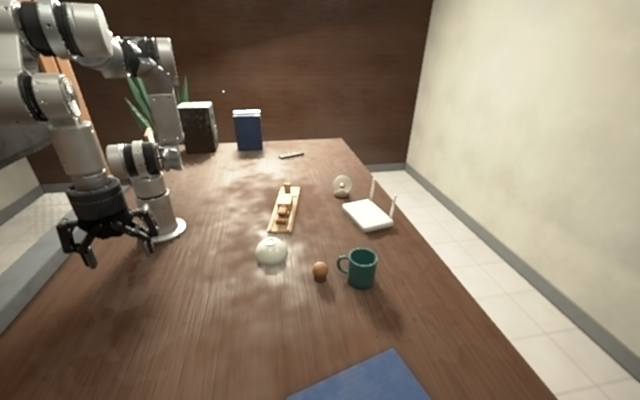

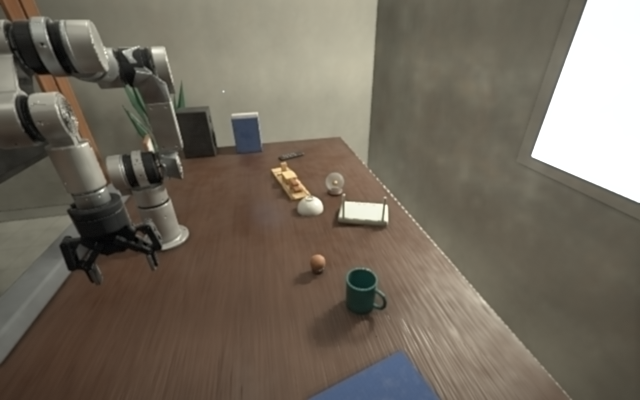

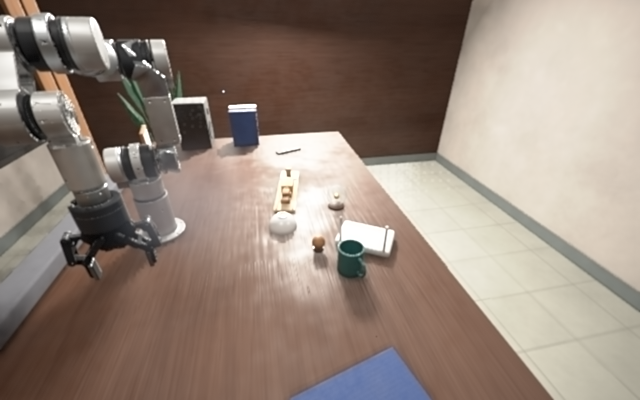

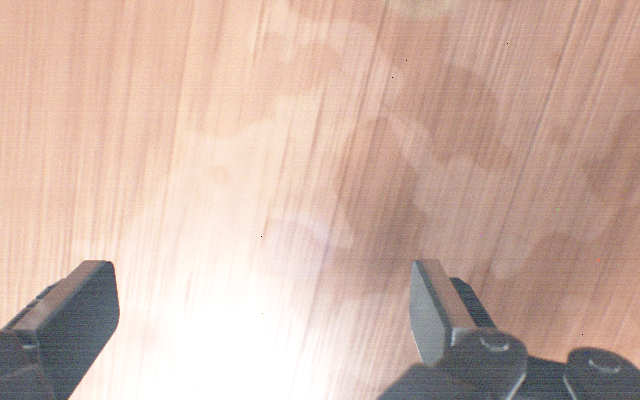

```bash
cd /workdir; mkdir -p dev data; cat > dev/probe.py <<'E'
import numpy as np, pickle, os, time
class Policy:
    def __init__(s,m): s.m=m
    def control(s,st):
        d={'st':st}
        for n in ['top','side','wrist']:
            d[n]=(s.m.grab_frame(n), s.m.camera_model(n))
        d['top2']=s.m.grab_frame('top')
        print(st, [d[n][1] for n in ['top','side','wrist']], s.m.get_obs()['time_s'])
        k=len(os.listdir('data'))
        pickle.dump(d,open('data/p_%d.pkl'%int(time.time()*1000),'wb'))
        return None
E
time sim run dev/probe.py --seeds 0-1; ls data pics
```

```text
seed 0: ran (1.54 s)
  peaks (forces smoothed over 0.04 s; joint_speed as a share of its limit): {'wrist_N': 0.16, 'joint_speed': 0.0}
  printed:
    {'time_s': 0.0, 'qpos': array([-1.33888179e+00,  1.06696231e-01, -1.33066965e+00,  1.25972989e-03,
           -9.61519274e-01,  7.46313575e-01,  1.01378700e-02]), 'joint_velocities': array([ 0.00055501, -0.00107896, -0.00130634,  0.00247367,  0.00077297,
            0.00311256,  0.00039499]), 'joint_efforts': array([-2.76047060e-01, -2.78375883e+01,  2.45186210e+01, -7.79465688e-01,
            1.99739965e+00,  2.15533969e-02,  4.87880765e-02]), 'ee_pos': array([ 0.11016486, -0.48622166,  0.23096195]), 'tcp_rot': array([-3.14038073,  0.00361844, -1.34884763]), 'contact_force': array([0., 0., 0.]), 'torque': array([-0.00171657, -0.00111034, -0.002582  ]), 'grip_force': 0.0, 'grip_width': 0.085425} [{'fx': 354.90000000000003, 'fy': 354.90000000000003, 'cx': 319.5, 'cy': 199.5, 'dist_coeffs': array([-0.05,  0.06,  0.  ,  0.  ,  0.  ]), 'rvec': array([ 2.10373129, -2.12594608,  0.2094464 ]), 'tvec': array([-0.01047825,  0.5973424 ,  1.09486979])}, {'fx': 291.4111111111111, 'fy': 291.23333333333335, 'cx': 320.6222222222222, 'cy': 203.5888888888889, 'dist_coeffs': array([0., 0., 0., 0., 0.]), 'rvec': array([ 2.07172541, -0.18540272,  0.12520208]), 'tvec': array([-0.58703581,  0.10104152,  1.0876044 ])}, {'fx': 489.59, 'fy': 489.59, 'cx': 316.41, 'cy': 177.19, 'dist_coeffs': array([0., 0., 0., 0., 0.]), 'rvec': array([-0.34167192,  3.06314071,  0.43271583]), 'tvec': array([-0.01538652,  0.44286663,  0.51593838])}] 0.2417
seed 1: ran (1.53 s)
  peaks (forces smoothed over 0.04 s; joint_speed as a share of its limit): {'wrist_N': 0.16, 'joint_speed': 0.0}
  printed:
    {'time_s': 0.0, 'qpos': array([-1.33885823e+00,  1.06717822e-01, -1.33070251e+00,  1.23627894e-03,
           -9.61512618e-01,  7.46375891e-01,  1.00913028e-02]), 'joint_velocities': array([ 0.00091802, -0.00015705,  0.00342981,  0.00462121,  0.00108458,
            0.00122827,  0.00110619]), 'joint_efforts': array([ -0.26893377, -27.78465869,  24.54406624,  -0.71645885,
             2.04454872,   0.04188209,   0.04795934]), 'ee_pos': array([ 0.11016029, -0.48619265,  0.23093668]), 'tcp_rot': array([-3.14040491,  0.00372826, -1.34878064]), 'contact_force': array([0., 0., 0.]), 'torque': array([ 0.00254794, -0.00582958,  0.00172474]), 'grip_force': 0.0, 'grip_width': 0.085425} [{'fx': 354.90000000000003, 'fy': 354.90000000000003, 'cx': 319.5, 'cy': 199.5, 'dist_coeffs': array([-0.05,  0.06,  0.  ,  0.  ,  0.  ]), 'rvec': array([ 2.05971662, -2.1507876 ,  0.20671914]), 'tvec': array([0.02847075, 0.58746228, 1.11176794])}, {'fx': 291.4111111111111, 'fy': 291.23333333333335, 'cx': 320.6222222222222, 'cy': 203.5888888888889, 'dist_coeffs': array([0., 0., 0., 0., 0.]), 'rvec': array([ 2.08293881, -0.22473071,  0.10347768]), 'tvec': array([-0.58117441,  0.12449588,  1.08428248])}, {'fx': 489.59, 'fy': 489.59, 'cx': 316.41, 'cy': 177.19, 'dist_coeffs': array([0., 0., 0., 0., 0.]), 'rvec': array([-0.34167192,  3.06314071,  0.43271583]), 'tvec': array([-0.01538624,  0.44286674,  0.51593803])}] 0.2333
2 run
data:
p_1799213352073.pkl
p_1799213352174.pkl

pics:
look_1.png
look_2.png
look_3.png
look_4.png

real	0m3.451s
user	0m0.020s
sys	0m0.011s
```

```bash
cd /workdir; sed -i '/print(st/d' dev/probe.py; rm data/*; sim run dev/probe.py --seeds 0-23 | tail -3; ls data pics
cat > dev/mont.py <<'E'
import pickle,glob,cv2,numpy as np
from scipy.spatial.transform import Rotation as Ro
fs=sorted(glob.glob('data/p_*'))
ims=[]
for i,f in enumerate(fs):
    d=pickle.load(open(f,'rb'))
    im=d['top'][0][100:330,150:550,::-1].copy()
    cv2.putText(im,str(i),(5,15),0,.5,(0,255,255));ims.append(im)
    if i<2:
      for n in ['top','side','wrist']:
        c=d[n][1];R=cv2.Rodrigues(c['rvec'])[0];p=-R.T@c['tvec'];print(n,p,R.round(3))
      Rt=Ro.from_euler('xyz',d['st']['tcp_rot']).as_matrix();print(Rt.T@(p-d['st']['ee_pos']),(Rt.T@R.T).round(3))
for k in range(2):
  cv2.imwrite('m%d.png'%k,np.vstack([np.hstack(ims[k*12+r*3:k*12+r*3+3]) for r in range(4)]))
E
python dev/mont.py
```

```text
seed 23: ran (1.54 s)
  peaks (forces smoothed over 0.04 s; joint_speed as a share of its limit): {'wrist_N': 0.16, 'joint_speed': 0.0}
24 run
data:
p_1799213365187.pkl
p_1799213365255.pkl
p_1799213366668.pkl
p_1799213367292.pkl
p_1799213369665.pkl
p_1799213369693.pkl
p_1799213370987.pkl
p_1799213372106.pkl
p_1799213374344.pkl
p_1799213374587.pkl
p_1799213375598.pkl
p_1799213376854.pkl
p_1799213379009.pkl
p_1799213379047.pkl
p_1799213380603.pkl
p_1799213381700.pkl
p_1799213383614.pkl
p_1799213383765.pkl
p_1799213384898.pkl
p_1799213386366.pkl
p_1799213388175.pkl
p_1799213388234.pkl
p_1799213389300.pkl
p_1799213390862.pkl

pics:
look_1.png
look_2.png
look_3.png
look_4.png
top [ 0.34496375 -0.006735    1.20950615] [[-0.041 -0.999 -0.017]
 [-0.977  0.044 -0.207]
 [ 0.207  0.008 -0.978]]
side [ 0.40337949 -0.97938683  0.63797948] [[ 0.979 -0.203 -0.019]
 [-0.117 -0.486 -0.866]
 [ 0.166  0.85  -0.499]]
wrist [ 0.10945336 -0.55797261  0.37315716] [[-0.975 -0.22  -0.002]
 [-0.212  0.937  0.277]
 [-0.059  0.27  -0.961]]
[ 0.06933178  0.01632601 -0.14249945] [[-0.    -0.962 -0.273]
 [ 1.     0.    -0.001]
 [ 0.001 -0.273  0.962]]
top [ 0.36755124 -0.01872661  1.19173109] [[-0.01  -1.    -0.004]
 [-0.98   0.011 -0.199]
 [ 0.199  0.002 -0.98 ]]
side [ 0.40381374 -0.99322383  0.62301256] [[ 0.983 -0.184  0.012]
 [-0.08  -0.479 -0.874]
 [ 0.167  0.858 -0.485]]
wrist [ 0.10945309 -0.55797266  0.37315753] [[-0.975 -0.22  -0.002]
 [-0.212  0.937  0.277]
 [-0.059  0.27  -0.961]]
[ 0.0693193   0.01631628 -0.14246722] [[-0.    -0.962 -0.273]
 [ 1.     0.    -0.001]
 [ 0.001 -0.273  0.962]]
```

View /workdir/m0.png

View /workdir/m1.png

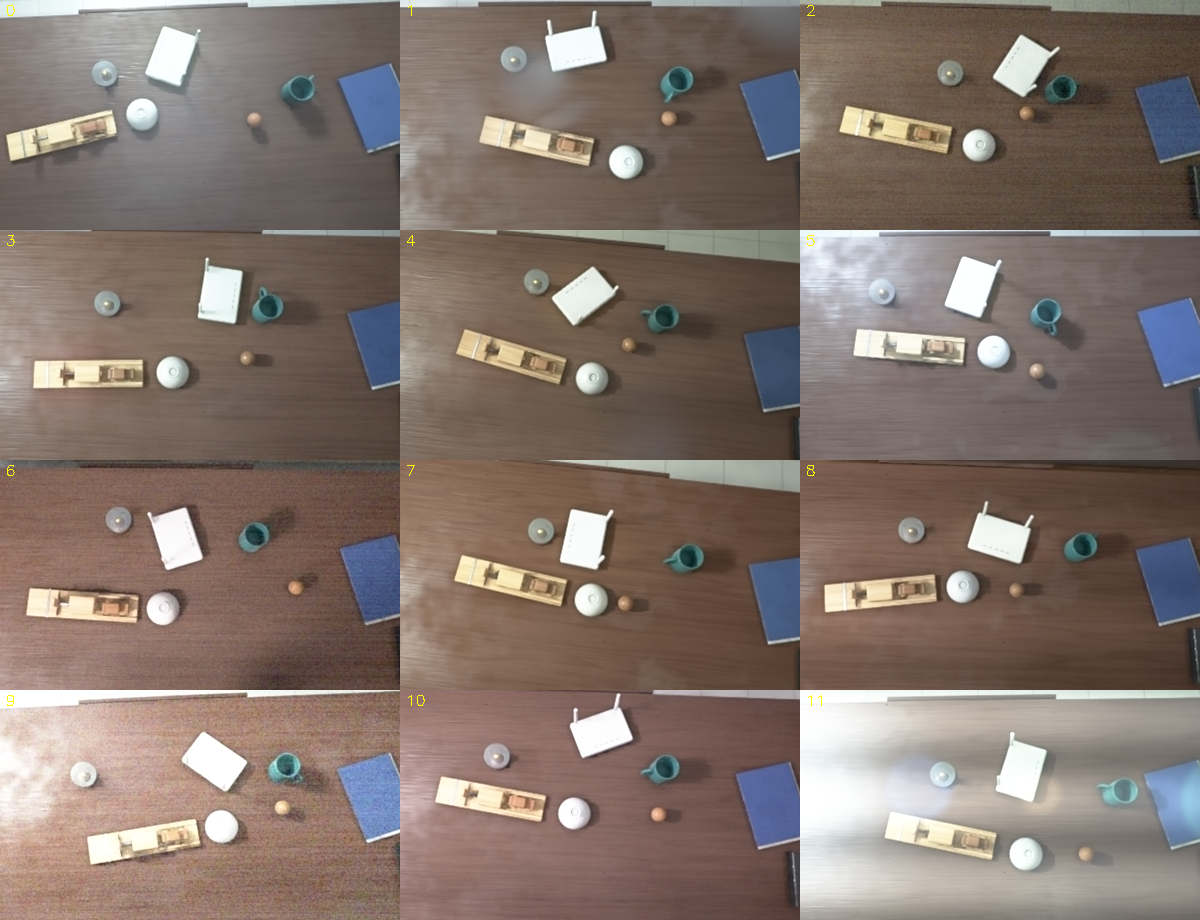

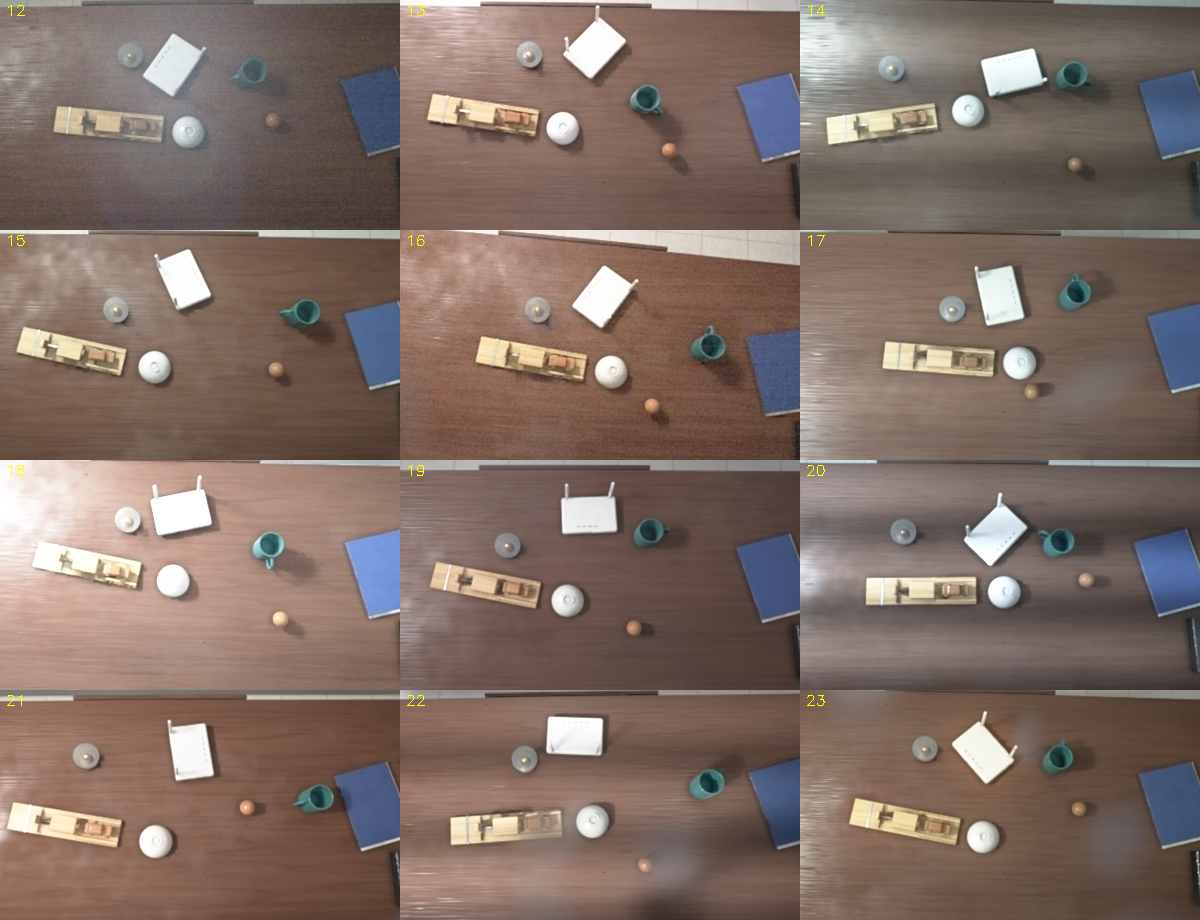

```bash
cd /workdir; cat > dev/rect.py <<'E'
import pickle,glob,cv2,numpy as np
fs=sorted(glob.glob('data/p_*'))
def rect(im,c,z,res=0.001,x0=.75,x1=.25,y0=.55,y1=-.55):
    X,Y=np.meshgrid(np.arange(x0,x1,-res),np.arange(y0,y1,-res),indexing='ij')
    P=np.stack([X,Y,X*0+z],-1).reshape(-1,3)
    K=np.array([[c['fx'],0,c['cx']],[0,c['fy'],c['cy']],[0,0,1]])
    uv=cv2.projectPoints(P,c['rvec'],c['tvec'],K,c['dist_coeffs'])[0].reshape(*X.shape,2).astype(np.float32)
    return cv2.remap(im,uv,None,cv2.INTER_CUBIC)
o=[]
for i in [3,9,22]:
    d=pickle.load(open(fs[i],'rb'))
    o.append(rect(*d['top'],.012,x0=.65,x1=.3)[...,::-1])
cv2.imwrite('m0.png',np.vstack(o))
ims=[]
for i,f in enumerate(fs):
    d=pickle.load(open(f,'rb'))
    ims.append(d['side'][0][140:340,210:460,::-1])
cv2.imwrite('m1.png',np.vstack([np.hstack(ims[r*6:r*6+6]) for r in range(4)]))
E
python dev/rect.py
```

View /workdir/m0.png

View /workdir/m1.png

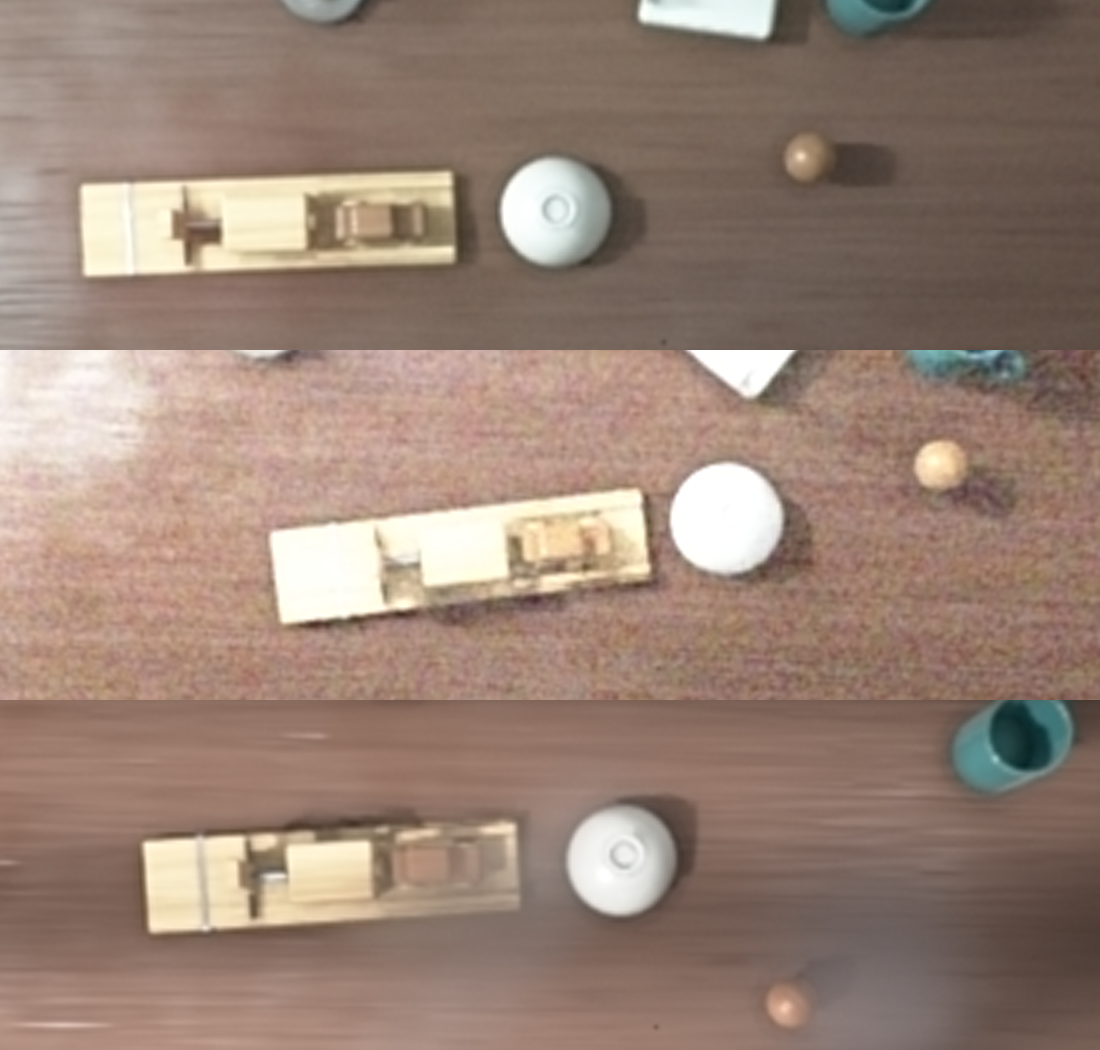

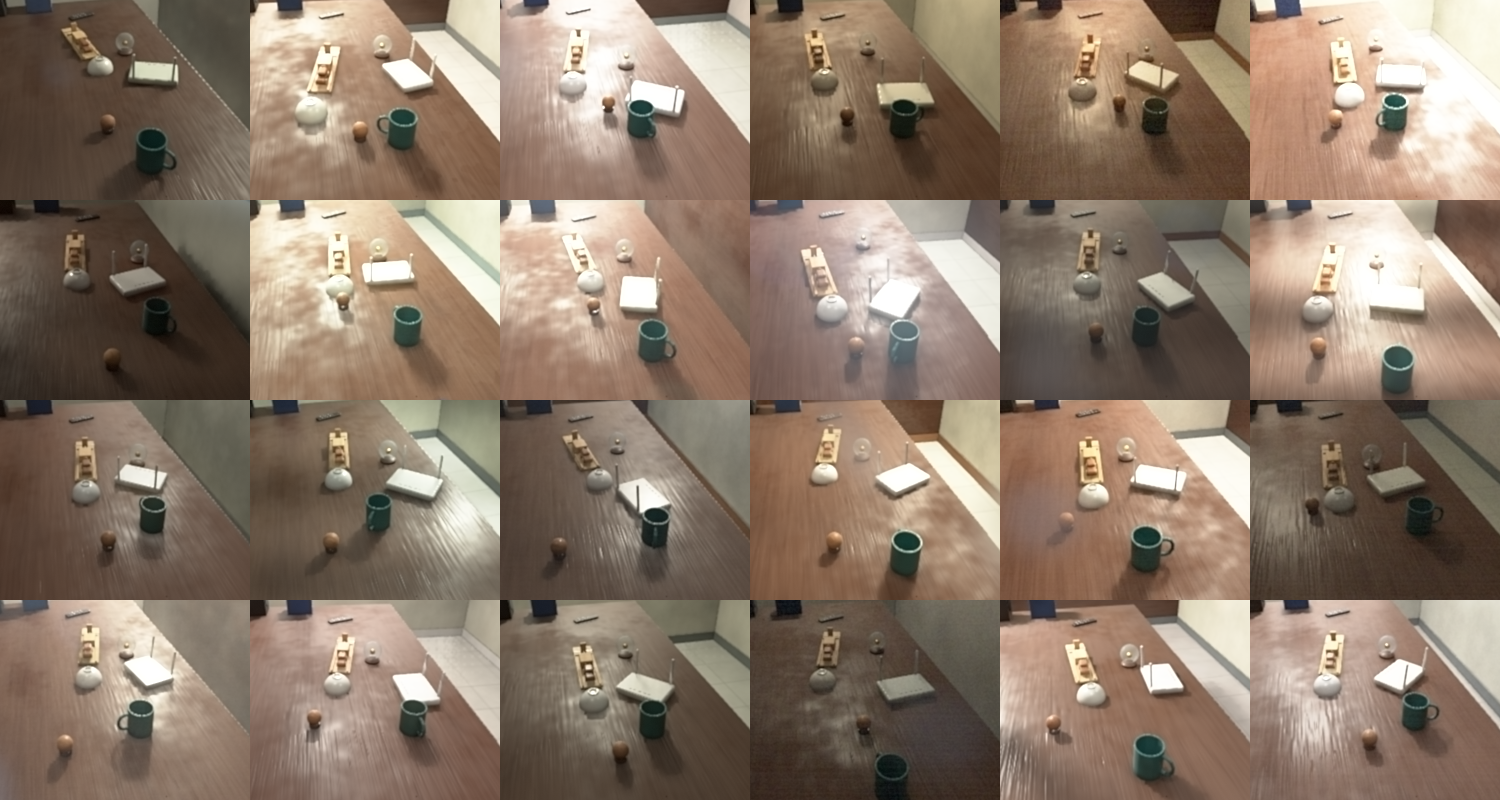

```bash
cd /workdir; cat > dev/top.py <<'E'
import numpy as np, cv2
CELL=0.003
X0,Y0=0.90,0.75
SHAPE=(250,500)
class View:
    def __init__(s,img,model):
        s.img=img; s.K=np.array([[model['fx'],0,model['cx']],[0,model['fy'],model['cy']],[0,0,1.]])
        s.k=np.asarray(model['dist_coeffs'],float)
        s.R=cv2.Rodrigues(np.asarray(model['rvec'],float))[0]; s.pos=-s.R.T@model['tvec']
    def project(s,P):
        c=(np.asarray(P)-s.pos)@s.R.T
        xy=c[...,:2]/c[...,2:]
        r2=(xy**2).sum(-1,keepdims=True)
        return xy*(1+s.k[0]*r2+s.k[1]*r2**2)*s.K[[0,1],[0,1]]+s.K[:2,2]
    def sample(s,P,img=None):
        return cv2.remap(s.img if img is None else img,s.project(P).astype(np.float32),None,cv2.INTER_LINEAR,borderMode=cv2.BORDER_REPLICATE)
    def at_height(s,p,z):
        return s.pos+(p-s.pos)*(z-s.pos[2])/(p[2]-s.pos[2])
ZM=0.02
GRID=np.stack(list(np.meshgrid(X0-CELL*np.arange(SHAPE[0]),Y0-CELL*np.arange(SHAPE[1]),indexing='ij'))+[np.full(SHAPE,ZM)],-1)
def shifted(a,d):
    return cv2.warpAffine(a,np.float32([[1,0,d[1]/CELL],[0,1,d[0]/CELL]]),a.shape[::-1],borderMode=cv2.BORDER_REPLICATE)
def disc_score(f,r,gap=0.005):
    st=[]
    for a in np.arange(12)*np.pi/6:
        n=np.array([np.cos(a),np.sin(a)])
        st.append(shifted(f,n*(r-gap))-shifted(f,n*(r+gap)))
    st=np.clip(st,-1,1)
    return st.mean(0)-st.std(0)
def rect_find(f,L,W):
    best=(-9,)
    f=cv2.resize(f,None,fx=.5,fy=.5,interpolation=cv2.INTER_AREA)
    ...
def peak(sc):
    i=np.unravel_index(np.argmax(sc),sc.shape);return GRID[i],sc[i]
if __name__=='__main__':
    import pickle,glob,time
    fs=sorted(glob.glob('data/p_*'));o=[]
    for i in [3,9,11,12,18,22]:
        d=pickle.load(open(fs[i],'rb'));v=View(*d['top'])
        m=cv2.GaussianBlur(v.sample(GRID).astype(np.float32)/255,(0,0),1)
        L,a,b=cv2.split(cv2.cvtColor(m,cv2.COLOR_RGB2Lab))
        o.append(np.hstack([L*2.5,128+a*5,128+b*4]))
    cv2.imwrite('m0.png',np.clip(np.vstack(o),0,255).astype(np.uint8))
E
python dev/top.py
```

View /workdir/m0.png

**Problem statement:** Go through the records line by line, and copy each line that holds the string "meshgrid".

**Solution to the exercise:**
    X,Y=np.meshgrid(np.arange(x0,x1,-res),np.arange(y0,y1,-res),indexing='ij')
GRID=np.stack(list(np.meshgrid(X0-CELL*np.arange(SHAPE[0]),Y0-CELL*np.arange(SHAPE[1]),indexing='ij'))+[np.full(SHAPE,ZM)],-1)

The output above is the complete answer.